ArsD enhances the activity of the ArsAB pump in vivo. (A) Molecular competition between cells with arsDAB and arsAB. Cells of E. coli strain AW3110 bearing either pSE-AB or pSE-DAB were grown separately or in mixed culture of each for 9 days with daily dilutions into fresh LB medium containing 10 μM sodium arsenite, as described in Materials and Methods. The plasmids from equal amounts of cells were extracted and digested with restriction enzymes XbaI and BamHI, and equal amounts of DNA containing the restriction fragments were separated by electrophoresis on a 1% agarose gel. Both plasmids produced a large fragment (data not shown) of vector DNA, and both produced a small arsB-containing BamHI fragment of 1.1 kb (fragment Z). Digestion of pSE-AB also produced a 1.6-kb fragment containing most of arsA (fragment Y), and digestion of pSE-DAB yielded the 1.9-kb fragment X containing arsD and most of arsA. The restriction fragments were from cells with only pSE-AB before growth (lane 1) or after 9 days (lane 2), only pSE-DAB before growth (lane 3) or after 9 days (lane 4), or from a mixed culture of cells with either pSE-AB or pSE-DAB before growth (lane 6) or after 3 days (lane 7), 6 days (lane 8), or 9 days (lane 9). Lane 5 contains a standard of λ HindIII-digested DNA. (B) Cells with only arsAB are lost from the population. The fraction of each plasmid was calculated by quantifying bands X, Y, and Z by densitometry. The percentage of the cells with each plasmid was calculated as follows. arsDAB: X/((vector + Z)/2); arsAB: Y/((vector + Z)/2). The data are the mean of values from five separate gels representing three independent experiments. The error bars represent the standard deviation of the mean calculated by using SigmaPlot 9.0. (C) Cells expressing arsDAB maintain lower intracellular arsenite than do cells expressing arsAB. Transport of As(III) was assayed with AW3110 bearing vector plasmids pSE380 and pACBAD (▵) or plasmids with arsB (○), arsAB (▿), arsD and arsAB (□), or arsD and arsB (◇).
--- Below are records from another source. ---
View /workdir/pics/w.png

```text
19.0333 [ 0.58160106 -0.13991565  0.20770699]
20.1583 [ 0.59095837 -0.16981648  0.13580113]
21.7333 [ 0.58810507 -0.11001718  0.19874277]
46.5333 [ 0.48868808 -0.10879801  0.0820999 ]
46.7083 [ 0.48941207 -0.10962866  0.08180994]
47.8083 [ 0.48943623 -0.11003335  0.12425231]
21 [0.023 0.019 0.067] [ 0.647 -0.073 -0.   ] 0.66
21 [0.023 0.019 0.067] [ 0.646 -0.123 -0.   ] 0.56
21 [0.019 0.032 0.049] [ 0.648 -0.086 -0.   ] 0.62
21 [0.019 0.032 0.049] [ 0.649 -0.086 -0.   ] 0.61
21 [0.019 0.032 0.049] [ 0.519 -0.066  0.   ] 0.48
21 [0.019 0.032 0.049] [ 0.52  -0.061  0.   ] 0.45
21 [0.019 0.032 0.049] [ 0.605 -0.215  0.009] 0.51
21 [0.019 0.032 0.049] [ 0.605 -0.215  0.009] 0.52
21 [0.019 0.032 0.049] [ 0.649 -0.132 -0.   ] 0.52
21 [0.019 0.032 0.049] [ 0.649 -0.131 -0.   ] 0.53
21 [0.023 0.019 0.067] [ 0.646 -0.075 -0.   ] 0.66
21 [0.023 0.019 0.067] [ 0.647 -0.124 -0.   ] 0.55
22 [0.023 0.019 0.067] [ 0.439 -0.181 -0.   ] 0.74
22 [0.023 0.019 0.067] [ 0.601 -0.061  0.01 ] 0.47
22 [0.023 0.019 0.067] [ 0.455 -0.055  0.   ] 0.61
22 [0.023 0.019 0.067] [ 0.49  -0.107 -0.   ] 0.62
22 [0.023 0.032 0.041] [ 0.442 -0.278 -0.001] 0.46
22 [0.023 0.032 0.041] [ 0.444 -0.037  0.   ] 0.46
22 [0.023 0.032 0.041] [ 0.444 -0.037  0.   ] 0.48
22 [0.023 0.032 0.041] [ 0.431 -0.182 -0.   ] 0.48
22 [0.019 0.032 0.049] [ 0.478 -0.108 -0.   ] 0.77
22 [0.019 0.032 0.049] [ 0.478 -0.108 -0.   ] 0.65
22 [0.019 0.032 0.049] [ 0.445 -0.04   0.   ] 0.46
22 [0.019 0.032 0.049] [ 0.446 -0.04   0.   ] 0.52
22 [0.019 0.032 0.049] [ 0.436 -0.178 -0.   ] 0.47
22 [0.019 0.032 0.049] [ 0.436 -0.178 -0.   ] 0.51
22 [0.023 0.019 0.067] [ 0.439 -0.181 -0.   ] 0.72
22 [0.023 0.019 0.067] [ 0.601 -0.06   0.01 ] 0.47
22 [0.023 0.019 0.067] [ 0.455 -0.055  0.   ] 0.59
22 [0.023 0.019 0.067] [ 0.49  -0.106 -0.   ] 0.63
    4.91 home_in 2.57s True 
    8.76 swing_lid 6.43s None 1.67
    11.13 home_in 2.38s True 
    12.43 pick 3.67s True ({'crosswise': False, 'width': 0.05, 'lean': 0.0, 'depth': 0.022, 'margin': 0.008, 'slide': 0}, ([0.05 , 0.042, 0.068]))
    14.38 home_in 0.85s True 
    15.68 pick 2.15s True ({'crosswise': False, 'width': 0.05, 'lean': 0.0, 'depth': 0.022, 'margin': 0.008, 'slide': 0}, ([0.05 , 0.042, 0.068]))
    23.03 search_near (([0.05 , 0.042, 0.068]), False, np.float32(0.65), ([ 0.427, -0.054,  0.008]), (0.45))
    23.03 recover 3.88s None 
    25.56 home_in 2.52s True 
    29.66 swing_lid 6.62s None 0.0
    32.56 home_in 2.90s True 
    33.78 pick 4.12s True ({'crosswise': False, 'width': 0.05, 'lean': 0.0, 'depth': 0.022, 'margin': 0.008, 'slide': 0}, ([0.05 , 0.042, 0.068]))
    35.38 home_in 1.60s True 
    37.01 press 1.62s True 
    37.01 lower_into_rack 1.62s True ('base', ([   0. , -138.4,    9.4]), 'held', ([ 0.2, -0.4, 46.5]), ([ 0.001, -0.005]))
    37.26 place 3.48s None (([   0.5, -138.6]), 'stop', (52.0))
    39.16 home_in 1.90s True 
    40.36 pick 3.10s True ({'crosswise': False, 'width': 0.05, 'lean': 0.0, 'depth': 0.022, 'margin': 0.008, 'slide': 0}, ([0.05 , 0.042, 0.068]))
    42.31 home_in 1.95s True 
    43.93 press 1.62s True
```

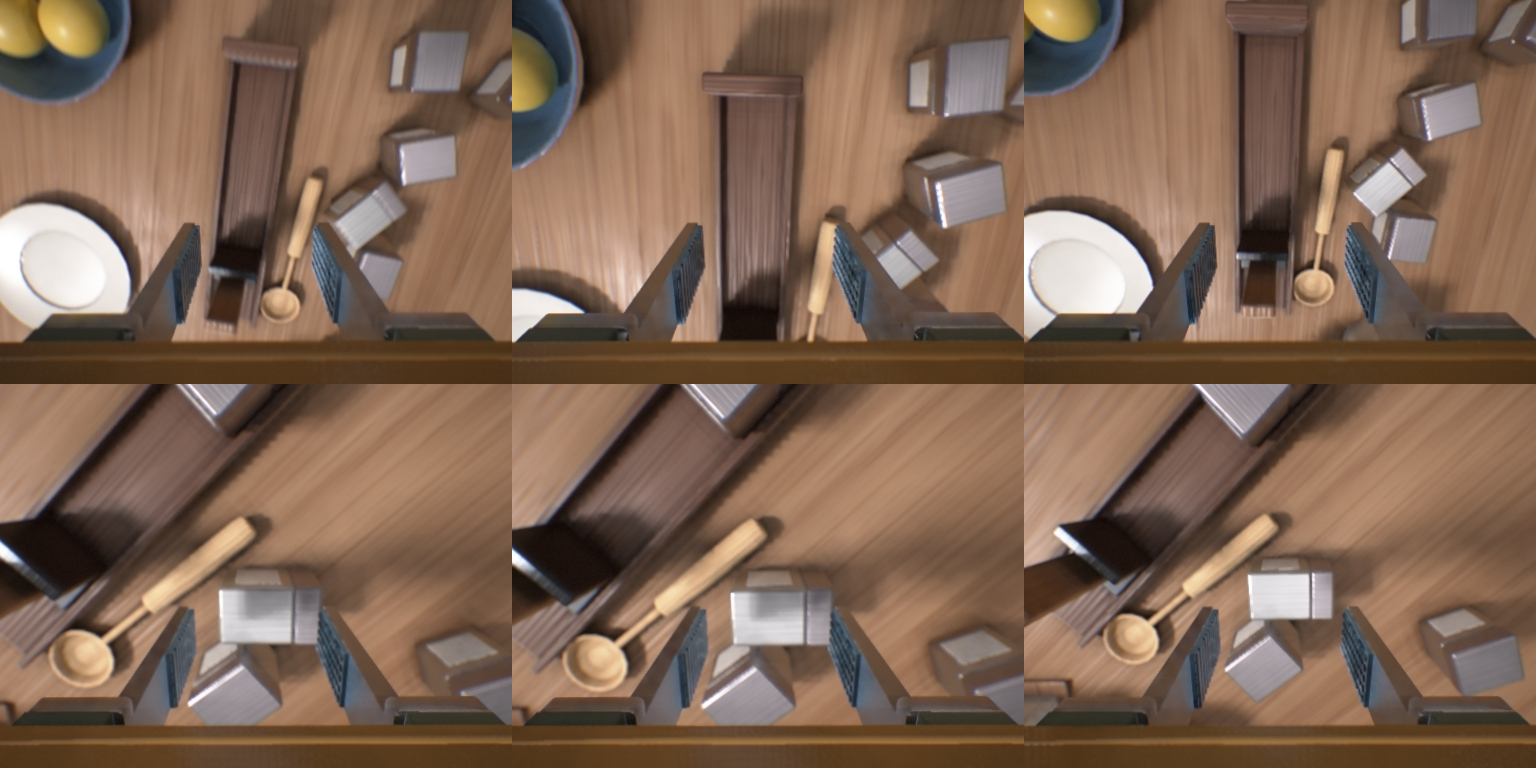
The effect of the ars genes on arsenite accumulation was examined. Higher rates of extrusion result in lower accumulation (19). Cells of the arsenite-hypersensitive strain AW3110 with no ars genes (vector plasmids pSE380 and pACBAD) accumulated ≈150 pmol As(III) per 109 cells per 10 min (Fig. 1C). Cells expressing only arsB accumulated ≈22 pmol As(III) per 109 cells per 10 min. Expression of arsAB resulted in decreased accumulation to ≈7 pmol As(III) per 109 cells per 10 min, reflecting more efficient arsenite extrusion by the ArsAB pump than by ArsB alone (19). Cells coexpressing arsD and arsAB accumulated substantially less arsenite (≈1 pmol As(III) per 109 cells per 10 min) than did those with arsAB. Cells expressing arsD with only arsB accumulated arsenite to approximately the same level as cells expressing only arsB, indicating that ArsD does not affect expression or activity of ArsB. Immunoblotting showed that arsD does not affect the levels of ArsA produced (see Fig. 7, which is published as supporting information on the PNAS web site). These results clearly show that ArsD enhances the ability of the ArsAB pump to reduce intracellular arsenite.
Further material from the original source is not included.